As far as Catholic Europe was concerned, Mary was Henry’s rightful, legitimate heir. Edward, born of a marriage that had taken place while England was in schism, was not considered the legal heir by Catholic purists, but Mary did not agree with this. She loved her little brother and saw no reason why he should not succeed their father.
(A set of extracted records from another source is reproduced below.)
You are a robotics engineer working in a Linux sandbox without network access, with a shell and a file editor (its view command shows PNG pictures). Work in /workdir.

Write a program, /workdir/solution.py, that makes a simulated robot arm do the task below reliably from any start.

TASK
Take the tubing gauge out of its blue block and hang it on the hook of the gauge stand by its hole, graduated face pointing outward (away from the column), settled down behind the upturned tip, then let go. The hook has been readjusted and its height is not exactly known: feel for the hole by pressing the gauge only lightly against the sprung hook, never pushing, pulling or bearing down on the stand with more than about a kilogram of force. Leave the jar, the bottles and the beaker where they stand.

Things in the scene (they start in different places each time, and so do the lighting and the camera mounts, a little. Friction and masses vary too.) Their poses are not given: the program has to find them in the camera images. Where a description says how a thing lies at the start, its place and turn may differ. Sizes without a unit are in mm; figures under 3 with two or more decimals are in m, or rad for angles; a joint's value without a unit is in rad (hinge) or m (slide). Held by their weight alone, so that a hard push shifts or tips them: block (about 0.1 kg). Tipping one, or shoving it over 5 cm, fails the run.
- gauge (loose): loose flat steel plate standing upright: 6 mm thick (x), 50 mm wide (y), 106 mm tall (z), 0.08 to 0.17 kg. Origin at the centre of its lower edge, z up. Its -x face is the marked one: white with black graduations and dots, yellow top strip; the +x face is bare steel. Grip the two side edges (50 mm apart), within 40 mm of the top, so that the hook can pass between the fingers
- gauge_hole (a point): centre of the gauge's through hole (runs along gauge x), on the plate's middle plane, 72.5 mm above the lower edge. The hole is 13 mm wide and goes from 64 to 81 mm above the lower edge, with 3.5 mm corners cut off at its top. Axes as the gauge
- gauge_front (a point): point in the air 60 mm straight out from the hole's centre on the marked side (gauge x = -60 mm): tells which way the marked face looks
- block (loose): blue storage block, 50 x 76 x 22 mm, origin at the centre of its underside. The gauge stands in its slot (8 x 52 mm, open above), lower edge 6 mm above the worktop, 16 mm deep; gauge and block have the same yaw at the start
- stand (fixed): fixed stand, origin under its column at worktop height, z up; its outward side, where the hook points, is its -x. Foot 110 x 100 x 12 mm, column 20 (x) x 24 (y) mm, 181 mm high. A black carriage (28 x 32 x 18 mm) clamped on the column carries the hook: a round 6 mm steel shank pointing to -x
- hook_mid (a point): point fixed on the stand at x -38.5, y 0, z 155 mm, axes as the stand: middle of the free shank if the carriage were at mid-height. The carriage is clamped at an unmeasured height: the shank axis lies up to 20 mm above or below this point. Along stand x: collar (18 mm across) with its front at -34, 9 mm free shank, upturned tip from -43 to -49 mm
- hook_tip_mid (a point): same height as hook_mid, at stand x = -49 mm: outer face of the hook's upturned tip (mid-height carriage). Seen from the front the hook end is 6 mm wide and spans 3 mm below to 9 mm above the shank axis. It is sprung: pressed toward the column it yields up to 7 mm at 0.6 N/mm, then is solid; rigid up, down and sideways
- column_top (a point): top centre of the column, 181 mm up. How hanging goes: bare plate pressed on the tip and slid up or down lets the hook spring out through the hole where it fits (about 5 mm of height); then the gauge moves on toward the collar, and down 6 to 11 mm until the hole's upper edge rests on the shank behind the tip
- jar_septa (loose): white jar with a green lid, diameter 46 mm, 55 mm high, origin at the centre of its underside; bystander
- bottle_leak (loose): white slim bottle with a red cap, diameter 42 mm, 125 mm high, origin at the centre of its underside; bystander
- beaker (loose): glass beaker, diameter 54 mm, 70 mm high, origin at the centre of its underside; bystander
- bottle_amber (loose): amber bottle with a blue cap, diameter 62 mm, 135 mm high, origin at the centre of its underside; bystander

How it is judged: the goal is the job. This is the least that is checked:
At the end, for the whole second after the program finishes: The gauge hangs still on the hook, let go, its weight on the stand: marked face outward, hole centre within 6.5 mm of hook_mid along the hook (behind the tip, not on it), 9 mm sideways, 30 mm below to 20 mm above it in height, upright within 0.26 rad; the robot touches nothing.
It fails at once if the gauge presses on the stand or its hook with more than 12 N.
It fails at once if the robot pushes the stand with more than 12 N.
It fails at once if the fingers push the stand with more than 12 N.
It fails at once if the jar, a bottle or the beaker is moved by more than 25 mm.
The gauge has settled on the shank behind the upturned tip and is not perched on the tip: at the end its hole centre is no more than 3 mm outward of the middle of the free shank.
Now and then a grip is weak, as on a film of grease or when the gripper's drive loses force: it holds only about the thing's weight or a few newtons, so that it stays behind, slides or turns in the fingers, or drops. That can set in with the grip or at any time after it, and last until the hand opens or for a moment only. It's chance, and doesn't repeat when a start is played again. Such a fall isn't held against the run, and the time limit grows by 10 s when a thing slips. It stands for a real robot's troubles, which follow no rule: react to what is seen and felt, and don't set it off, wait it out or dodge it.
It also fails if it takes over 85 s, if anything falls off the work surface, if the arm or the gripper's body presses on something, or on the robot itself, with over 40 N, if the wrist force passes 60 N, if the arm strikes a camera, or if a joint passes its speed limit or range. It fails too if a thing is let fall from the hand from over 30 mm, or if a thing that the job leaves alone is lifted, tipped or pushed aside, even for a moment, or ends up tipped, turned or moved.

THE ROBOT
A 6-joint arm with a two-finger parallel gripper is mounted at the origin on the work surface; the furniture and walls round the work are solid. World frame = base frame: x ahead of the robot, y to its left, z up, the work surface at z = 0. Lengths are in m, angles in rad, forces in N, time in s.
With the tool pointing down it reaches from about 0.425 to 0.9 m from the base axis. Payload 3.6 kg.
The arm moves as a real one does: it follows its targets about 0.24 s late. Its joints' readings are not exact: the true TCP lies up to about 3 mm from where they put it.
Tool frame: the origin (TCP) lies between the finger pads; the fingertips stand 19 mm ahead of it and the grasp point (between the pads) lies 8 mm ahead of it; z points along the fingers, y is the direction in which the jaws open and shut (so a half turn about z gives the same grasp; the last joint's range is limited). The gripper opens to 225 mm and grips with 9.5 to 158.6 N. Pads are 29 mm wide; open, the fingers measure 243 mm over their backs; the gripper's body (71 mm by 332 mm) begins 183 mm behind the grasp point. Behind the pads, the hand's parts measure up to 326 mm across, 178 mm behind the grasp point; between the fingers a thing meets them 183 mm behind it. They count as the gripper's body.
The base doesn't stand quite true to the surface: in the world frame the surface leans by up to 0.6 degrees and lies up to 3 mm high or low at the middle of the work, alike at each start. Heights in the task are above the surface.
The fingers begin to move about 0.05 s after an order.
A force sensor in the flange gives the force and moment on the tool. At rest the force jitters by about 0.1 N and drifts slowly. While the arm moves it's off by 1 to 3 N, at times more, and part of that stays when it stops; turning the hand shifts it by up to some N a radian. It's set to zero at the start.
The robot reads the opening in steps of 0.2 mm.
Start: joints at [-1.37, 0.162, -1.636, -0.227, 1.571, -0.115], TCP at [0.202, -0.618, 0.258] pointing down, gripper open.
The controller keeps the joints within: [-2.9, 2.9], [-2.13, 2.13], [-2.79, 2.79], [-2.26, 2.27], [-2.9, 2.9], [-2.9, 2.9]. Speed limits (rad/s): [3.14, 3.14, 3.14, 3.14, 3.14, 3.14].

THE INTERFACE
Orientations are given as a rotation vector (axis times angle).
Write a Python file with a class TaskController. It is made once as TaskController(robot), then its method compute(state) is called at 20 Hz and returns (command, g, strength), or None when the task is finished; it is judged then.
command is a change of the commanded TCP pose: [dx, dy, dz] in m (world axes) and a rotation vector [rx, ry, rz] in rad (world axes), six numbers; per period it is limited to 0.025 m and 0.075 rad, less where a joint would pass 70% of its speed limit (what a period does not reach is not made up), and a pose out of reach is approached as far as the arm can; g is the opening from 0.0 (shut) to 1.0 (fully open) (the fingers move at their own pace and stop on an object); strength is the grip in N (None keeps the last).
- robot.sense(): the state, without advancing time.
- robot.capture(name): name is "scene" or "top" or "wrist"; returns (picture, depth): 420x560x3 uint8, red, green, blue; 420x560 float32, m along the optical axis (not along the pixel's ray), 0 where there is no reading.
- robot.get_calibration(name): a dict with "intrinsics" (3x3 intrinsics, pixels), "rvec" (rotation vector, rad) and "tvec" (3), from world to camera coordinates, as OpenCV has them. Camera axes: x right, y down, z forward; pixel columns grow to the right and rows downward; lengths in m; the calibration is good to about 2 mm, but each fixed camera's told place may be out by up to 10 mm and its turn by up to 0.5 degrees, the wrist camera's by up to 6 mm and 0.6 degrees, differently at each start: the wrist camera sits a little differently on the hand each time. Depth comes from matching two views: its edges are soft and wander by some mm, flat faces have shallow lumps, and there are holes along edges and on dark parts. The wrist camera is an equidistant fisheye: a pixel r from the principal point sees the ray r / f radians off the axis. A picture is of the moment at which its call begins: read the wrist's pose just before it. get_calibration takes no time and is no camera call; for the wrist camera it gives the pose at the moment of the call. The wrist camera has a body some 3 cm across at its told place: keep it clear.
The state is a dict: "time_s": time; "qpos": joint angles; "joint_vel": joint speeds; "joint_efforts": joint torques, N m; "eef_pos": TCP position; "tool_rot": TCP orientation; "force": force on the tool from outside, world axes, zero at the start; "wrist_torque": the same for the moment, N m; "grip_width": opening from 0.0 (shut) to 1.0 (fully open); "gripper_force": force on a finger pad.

Henry had indeed restored her to her place in the succession, after Edward and before Elizabeth, but, never one to admit a wrong, he did not go so far as to reverse the bastard status of either of his daughters.

He was still using the adult Mary in the diplomatic marriage game, just as he had when she was a small child, first pretending to consider the Emperor’s proposal of Dom Luiz, younger brother of the King of Portugal, then veering off towards a French alliance. Only one man, Duke Philip of Bavaria, a Lutheran, came to woo Mary in person, asking Henry for her hand in marriage and offering to do military service for him. The courtship came to nothing.

As Mary ruefully admitted to one of her chamber women, the marriage negotiations for this husband or that would continue, but ‘nothing would be got from them but fine words, for she would be, while her father lived, only Lady Mary, the unhappiest lady in Christendom’.

Realizing that the world would be a difficult place for his daughters when he was dead, Henry made generous provision for them in his will. When he died in January 1547, Mary discovered that she was a great landed magnate in her own right. Probably considering herself too old at thirty-one for marriage, she no doubt looked forward to a future spent in peace and relative obscurity. In this modest hope she was to be both disappointed and confounded.